Memerangi binatang melata, serangga dan hewan yang menularkan penyakit kepada orang lain. Oleh karena itu diperintahkan agar membunuh tikus, kala jengking dan musang serta membunuh serangga yang berbahaya seperti kutu, lalat dan diperintahkan untuk membunuh anjing liar dan anjing gila.

Nutrition (kesehatan makanan)

Masalah kesehatan makanan ini terbagi ke dalam tiga bagian yaitu:

Menu makanan yang berfaedah terhadap kesehatan jasmani, seperti tumbuh-tumbuhan, daging binatang darat, daging binatang laut, segala sesuatu yang dihasilkan dari daging, madu, kurma, susu, dan semua yang baergizi.

Tata makanan.

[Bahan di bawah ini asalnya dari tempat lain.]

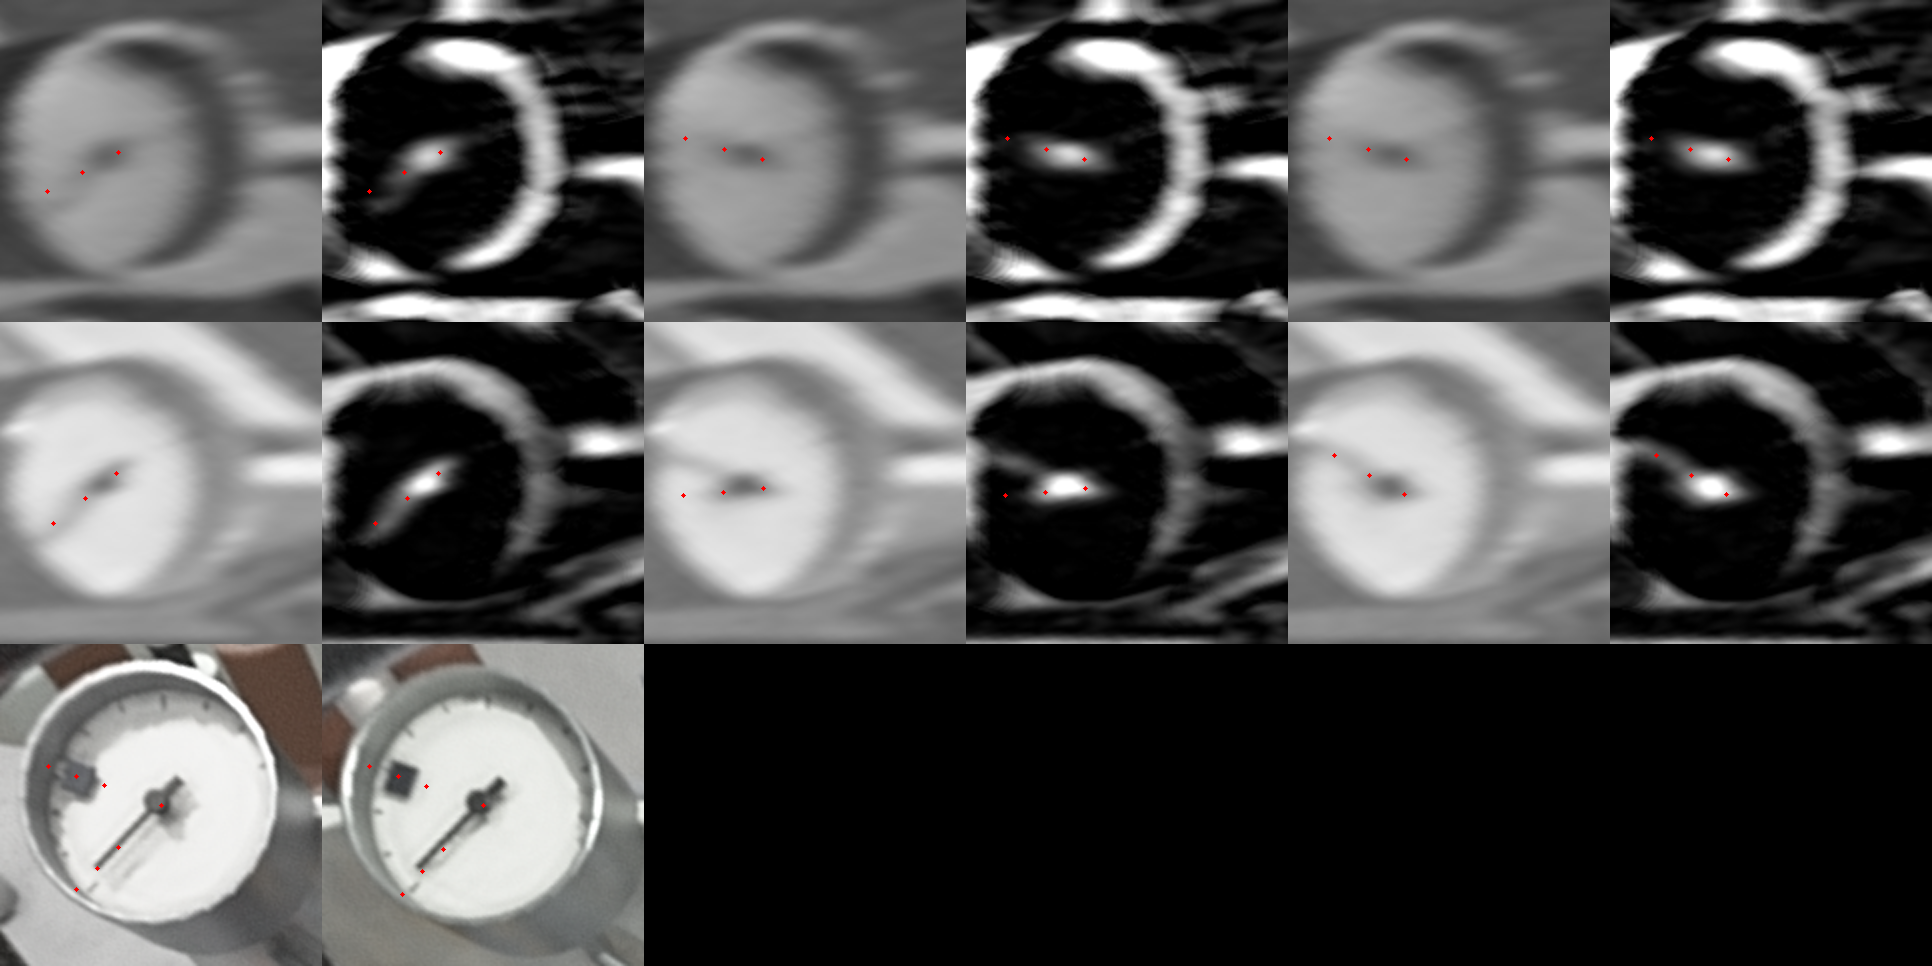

Islam melarang berlebih-lebihan dalam hal makanan, makan bukan karena lapar hingga kekenyangan, diet ketika sedang sakit, memerintahkan puasa agar usus dan perut besarnya dapat beristirahat dan tidak berbuka puasa dengan berlebih-lebihan dan melampaui batas.

Mengharamkan segala sesuatu yang berbahaya bagi kesehatan, seperti bangkai, darah, dan daging babi.

Sex Hygiene (kesehatan seks)

Yakni meliputi hal-hal yang berkaitan dengan seks, kebersihan seks seperti mandi setelah bersetubuh, istinja’setelah kencing dan berak.

Mental and Psychic Hygiene (kesehatan mental dan jasmani)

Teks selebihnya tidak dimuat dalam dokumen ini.